Special to The Seattle Times

He can leap like a lemur and bash steroid-gobbling mutants in the nose with his knee. He can escape a throng of wild-eyed gangsters by running across their heads like stones in a creek. He can fling his long body through a narrow gap between two panes of glass.

He just can't make you care.

Tony Jaa, a martial-arts sensation and protégé of Thai action-movie hero Phanna Rithikrai ("Born to Fight"), could probably capture Olympic gold in acrobatics without breaking a sweat. But as a would-be next Bruce Lee, Jackie Chan or Jet Li, he's bland and humorless; soulful but nothing like a star.

Movie review

Showtimes and trailer 1.5 stars

"Ong-Bak: The Thai Warrior," with Tony Jaa, Wannakit Siriput, Petchthai Wongkamlao. Directed by Prachya Pinkaew, from a screenplay by Suphachai Sithiamphan. Based on a story by Pinkaew and Phanna Rithikrai. 105 minutes. Rated R for violence, language, drug use, mild sexuality. In Thai with English subtitles. Several theaters.

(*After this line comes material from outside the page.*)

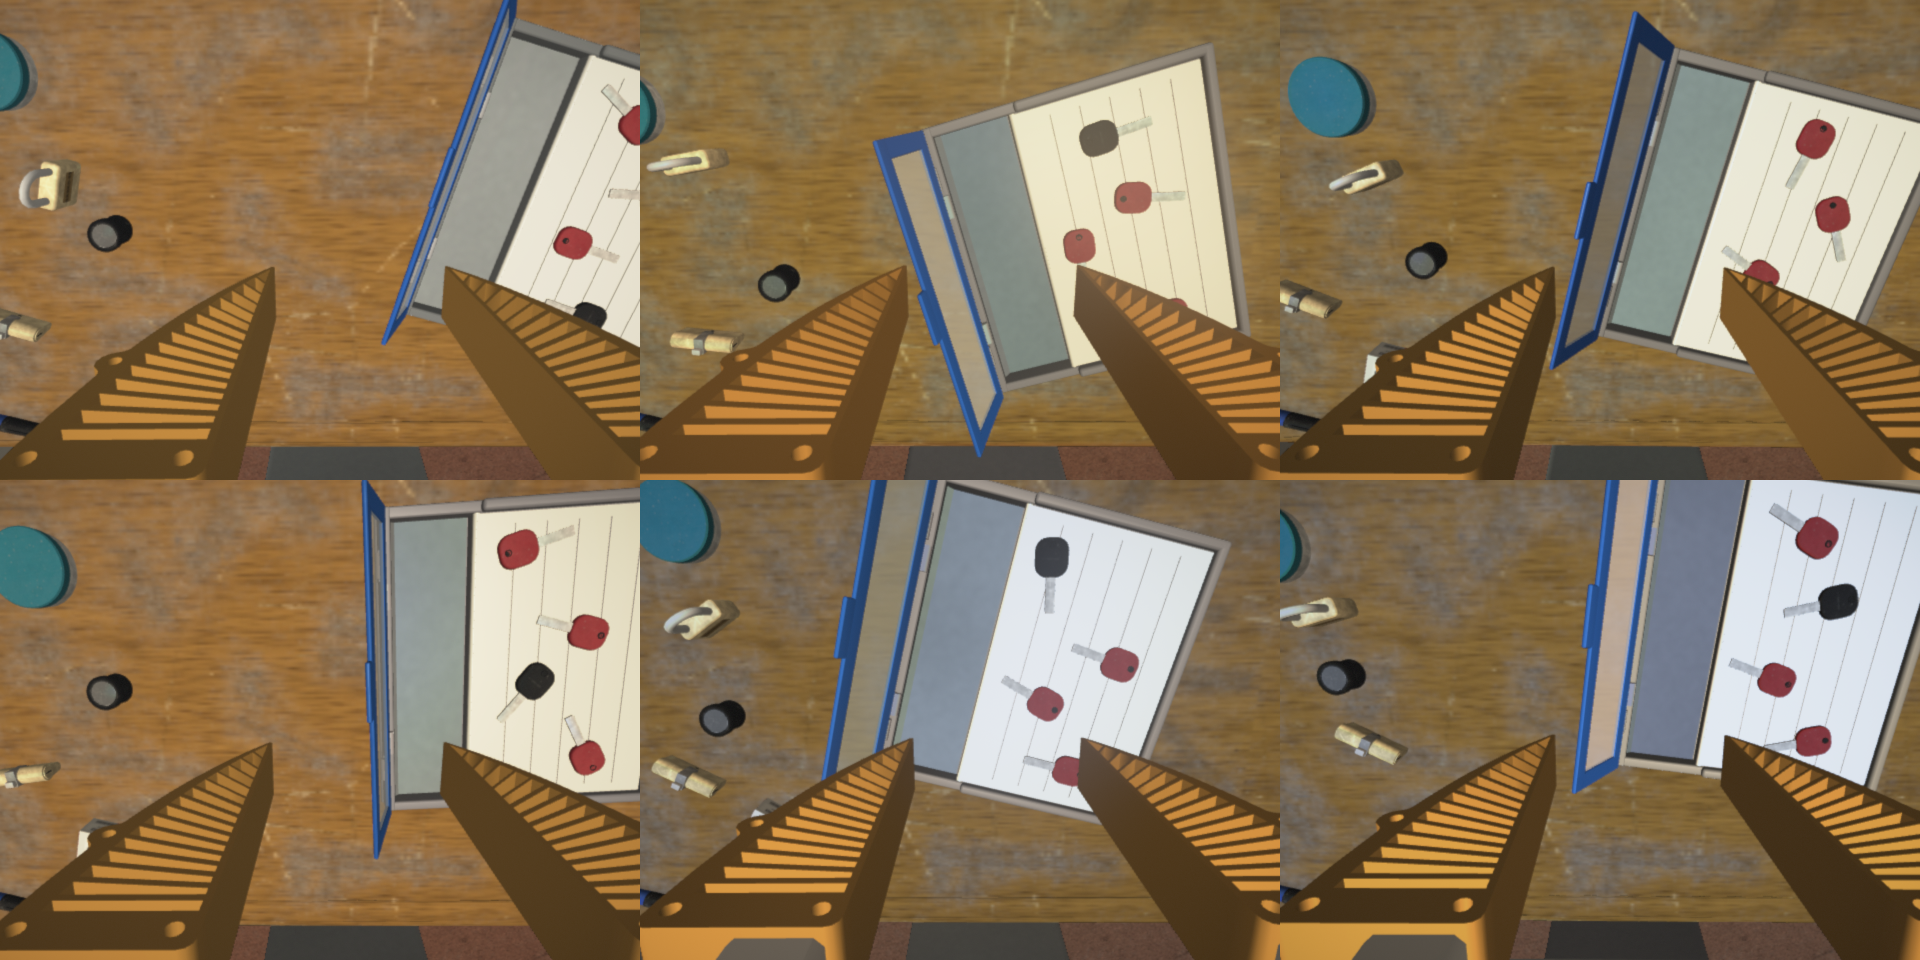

Jaa's intended breakout vehicle, a grotesque and unimaginative fish-out-of-water story called "Ong-Bak: The Thai Warrior," is supposed to be a stylish, operatic fight flick. But despite a script pitting a country naif — who happens to be a master at Thai boxing — against big-city mobsters, drug dealers and antiquities thieves, the film's suspense elements are gratuitous and Jaa's screen time is largely about athletics, not building a character.

Jaa plays Ting, an orphan raised by a kindly monk in a rural Thai village. When a former native, Don (Wannakit Siriput), is rebuffed after attempting to buy the town's valuable Ong-Bak (statue of Buddha), he returns and steals its head.

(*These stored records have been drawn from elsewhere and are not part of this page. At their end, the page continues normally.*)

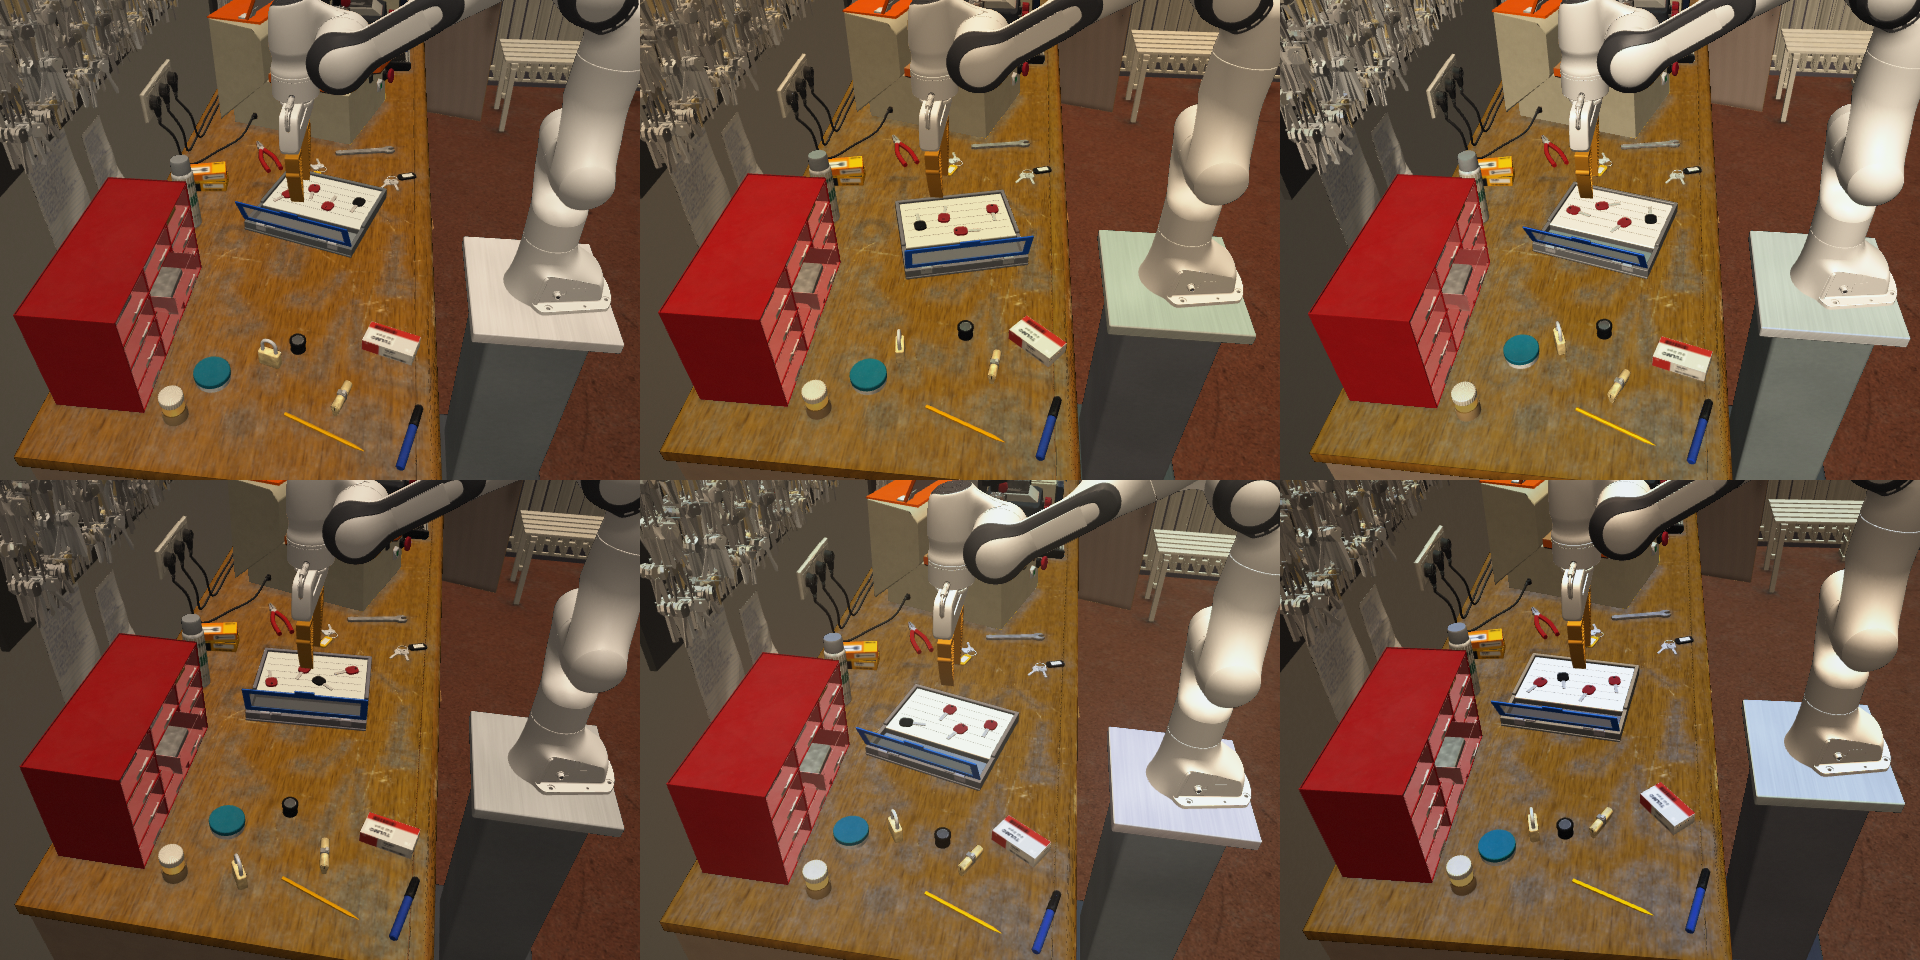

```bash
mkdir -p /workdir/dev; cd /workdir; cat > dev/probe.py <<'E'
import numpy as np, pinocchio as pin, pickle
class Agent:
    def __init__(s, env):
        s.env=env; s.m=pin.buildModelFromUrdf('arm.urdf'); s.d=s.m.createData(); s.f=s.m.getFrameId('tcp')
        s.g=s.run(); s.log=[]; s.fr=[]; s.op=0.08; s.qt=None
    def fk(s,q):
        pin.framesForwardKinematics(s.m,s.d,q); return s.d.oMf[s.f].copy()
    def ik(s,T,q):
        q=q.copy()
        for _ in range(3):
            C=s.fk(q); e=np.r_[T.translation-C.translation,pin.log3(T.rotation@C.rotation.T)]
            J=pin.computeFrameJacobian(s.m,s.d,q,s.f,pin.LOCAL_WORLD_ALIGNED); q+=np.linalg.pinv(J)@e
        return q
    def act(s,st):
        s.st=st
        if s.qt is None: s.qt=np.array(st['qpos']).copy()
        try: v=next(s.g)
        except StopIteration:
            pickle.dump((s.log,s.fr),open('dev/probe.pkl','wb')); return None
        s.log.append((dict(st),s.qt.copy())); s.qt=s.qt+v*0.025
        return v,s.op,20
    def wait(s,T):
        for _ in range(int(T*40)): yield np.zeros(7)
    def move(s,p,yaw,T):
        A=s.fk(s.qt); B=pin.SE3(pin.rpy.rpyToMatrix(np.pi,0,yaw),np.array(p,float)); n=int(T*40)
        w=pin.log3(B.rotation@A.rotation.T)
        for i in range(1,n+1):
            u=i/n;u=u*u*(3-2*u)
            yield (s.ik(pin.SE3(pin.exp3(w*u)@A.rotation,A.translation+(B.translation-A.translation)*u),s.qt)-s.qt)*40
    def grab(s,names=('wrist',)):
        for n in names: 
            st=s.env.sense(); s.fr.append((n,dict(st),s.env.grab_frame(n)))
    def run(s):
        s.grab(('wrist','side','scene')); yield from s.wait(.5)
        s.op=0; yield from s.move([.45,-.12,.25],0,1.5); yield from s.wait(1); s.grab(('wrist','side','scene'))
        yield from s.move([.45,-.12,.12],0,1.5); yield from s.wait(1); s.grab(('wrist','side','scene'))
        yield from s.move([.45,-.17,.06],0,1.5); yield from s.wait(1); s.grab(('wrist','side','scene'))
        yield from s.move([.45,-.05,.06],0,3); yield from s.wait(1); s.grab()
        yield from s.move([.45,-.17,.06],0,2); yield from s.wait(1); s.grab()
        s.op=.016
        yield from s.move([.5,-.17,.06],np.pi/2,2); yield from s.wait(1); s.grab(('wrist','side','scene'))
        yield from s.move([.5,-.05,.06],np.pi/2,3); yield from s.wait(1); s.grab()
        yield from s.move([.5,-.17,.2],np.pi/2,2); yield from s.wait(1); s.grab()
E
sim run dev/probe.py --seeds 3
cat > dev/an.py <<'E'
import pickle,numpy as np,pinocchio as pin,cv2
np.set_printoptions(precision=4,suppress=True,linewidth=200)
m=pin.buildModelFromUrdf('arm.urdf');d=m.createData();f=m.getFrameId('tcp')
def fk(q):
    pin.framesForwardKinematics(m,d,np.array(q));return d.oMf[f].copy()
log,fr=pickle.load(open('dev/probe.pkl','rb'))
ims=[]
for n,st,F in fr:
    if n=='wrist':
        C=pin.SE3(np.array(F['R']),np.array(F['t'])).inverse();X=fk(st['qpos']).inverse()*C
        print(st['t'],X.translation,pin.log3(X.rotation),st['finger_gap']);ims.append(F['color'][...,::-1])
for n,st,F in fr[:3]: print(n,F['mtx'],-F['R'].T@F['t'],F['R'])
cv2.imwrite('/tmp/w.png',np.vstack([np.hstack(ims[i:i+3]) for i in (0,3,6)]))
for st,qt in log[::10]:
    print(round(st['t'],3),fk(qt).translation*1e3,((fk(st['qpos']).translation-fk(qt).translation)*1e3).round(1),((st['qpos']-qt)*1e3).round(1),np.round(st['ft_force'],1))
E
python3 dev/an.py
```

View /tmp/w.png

Panicked villagers raise money to buy the head back. They send Ting to Bangkok, where he's supposed to connect with George (Petchthai Wongkamlao), son of the village chief but now a low-level hustler. Not happy to see Ting, George steals the money and gambles it away. Ting is forced to take on a succession of opponents in order to get the Ong-Bak back from the black market.

The fight choreography is impressive if eventually wearing, even nauseating. There's too much sadistic emphasis on the crushing of bodies.

Jaa's combat style, an ancient system called Muay Thai, is initially interesting to watch, and director Prachya Pinkaew worked closely with him to come up with novel fight scenarios and stunts.

But that alone can't save a pedestrian plot, boring characters and lack of a charismatic hero.